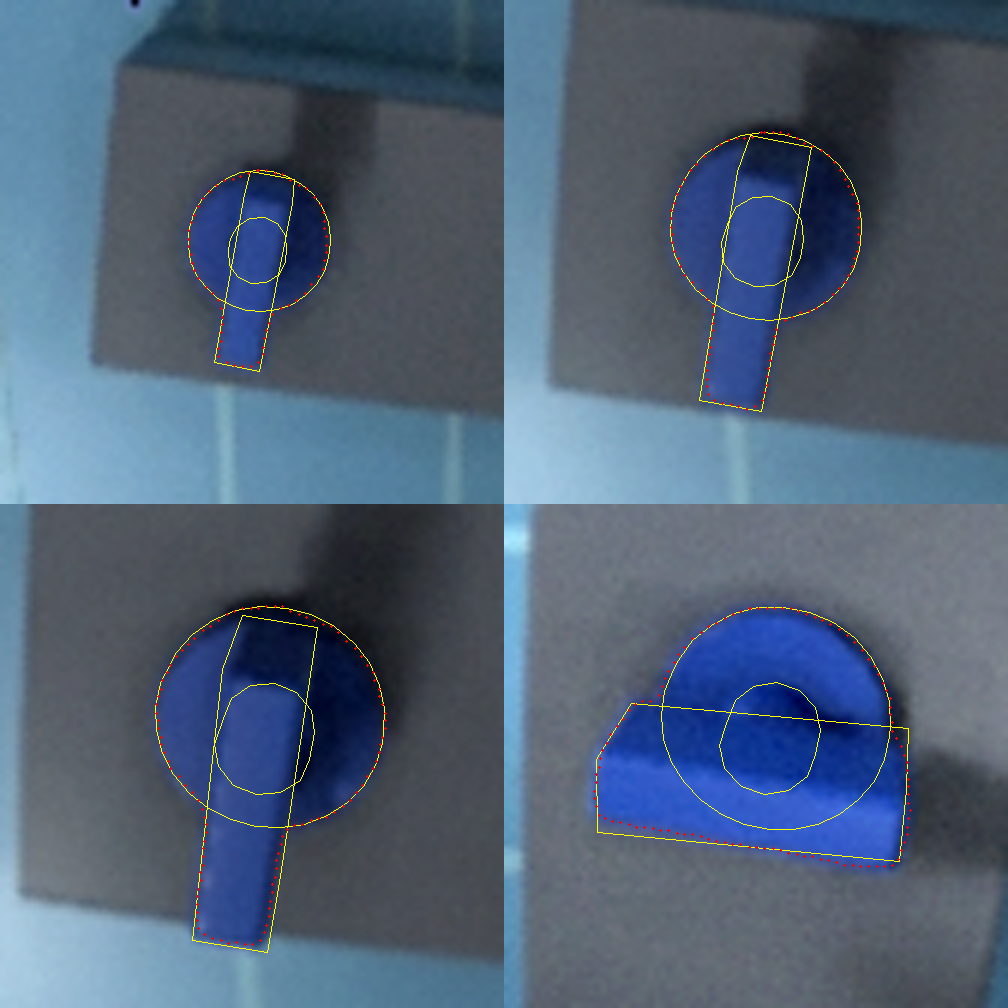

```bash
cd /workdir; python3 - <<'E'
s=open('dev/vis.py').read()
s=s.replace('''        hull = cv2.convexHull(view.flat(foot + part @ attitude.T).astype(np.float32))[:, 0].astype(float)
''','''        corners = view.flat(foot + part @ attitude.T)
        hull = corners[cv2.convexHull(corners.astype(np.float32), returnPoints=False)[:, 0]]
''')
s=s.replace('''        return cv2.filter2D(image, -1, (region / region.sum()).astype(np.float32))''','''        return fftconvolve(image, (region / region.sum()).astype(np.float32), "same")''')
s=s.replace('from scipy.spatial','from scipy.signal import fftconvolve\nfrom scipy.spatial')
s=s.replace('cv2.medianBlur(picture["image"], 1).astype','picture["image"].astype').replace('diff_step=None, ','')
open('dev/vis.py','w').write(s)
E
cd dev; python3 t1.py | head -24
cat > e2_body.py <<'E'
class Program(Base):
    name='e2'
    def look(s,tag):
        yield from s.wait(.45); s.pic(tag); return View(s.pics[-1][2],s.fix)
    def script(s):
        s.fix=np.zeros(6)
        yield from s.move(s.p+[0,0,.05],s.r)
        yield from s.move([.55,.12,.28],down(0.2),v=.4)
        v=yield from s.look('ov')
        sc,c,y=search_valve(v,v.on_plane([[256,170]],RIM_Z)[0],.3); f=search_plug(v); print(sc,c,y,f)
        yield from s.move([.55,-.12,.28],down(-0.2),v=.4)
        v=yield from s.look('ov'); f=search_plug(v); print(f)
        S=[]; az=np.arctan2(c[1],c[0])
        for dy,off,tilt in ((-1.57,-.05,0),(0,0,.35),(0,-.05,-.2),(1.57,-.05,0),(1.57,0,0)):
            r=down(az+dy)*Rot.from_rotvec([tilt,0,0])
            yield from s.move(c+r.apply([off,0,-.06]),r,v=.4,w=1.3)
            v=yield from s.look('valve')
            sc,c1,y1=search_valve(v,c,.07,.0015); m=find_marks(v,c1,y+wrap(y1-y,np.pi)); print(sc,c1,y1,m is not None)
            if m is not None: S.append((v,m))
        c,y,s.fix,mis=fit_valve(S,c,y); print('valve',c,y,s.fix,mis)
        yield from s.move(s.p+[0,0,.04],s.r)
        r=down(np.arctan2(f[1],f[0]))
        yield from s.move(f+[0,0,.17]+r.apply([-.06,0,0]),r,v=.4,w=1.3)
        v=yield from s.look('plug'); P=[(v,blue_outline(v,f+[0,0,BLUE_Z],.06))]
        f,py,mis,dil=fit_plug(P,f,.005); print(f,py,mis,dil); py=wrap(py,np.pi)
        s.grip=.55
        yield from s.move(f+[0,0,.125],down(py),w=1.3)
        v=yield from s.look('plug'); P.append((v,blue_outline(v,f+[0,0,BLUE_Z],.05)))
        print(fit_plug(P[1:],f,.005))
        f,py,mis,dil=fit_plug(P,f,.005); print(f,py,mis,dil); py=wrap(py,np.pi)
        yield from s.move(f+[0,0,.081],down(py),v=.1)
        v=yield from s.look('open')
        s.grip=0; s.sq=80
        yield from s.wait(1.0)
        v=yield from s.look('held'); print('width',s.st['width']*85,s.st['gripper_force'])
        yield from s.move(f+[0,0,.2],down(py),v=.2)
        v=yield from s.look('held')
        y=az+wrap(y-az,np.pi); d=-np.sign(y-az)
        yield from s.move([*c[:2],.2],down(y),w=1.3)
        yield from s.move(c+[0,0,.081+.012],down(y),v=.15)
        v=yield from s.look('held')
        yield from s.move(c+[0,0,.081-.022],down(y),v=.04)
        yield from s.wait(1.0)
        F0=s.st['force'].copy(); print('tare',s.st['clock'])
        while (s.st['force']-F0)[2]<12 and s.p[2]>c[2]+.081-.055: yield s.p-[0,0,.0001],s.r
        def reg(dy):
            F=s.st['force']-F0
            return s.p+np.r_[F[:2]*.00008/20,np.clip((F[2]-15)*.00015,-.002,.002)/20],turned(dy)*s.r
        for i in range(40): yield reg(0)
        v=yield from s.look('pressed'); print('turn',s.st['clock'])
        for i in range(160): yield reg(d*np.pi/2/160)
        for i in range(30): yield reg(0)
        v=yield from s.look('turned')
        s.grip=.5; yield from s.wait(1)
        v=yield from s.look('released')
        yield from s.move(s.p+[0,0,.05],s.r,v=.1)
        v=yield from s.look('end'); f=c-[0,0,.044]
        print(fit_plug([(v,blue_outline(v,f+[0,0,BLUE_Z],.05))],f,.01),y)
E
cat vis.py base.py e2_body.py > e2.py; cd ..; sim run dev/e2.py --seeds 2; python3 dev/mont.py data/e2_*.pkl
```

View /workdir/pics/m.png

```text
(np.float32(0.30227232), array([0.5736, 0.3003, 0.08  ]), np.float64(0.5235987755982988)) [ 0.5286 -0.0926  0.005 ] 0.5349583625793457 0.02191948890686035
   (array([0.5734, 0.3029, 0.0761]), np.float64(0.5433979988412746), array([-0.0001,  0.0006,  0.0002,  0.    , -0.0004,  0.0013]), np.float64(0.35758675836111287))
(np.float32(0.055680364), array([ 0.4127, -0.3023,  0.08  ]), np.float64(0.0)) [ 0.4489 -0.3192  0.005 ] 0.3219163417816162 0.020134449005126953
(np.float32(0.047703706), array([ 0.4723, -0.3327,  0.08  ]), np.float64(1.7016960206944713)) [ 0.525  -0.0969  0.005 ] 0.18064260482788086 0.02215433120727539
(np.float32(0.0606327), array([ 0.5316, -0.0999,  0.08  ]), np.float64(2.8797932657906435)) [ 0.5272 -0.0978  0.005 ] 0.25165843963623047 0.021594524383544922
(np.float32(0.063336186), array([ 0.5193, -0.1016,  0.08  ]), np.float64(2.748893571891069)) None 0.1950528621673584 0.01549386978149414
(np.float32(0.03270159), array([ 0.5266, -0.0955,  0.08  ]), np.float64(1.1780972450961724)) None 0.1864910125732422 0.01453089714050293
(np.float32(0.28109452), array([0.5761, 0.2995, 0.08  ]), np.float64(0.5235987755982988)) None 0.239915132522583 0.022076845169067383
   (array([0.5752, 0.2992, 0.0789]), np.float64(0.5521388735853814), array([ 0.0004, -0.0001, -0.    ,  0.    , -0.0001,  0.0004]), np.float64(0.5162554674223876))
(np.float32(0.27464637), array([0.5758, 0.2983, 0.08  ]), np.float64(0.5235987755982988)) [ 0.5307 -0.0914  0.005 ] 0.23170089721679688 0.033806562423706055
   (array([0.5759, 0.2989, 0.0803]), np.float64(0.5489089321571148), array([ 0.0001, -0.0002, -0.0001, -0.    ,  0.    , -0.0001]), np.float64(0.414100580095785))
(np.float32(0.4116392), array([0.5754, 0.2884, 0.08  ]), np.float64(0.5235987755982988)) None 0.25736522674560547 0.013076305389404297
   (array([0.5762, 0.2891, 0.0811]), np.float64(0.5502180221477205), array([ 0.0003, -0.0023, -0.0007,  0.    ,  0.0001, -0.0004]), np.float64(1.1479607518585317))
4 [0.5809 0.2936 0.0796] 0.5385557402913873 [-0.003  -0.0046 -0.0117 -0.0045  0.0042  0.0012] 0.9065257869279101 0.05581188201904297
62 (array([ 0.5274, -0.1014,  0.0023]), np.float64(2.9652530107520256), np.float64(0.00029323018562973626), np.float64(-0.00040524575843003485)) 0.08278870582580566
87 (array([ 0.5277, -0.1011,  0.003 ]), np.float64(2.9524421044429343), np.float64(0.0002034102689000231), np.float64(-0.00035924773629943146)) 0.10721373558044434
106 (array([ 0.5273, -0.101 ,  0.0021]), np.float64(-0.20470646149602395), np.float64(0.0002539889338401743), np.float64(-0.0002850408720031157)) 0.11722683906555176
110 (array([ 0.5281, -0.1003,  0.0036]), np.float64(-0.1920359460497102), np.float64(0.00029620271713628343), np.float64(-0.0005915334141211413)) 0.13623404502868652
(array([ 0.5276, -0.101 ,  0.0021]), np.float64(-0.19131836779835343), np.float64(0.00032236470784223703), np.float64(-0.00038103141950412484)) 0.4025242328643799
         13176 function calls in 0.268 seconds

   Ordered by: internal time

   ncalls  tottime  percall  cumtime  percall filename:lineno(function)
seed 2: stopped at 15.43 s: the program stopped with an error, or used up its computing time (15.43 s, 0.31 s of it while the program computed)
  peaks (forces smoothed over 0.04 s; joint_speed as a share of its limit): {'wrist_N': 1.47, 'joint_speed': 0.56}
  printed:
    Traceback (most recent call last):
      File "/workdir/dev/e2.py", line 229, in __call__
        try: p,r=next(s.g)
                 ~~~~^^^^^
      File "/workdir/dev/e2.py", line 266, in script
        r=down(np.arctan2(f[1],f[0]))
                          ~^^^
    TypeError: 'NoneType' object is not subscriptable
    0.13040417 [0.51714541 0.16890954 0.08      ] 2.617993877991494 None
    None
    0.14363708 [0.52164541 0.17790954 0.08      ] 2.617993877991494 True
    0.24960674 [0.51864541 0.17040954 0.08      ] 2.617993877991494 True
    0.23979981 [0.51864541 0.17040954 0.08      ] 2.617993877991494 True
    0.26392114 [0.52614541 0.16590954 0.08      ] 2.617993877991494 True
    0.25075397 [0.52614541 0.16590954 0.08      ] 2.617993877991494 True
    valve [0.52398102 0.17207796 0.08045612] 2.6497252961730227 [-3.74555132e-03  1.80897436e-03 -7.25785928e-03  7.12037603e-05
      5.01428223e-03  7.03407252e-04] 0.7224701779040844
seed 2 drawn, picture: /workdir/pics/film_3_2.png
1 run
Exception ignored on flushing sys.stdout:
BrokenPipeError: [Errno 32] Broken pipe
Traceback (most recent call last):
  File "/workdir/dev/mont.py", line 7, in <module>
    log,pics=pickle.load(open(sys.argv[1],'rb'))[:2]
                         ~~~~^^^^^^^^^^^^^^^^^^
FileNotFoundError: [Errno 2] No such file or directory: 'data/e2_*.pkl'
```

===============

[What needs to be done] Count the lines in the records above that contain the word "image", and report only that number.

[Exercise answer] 2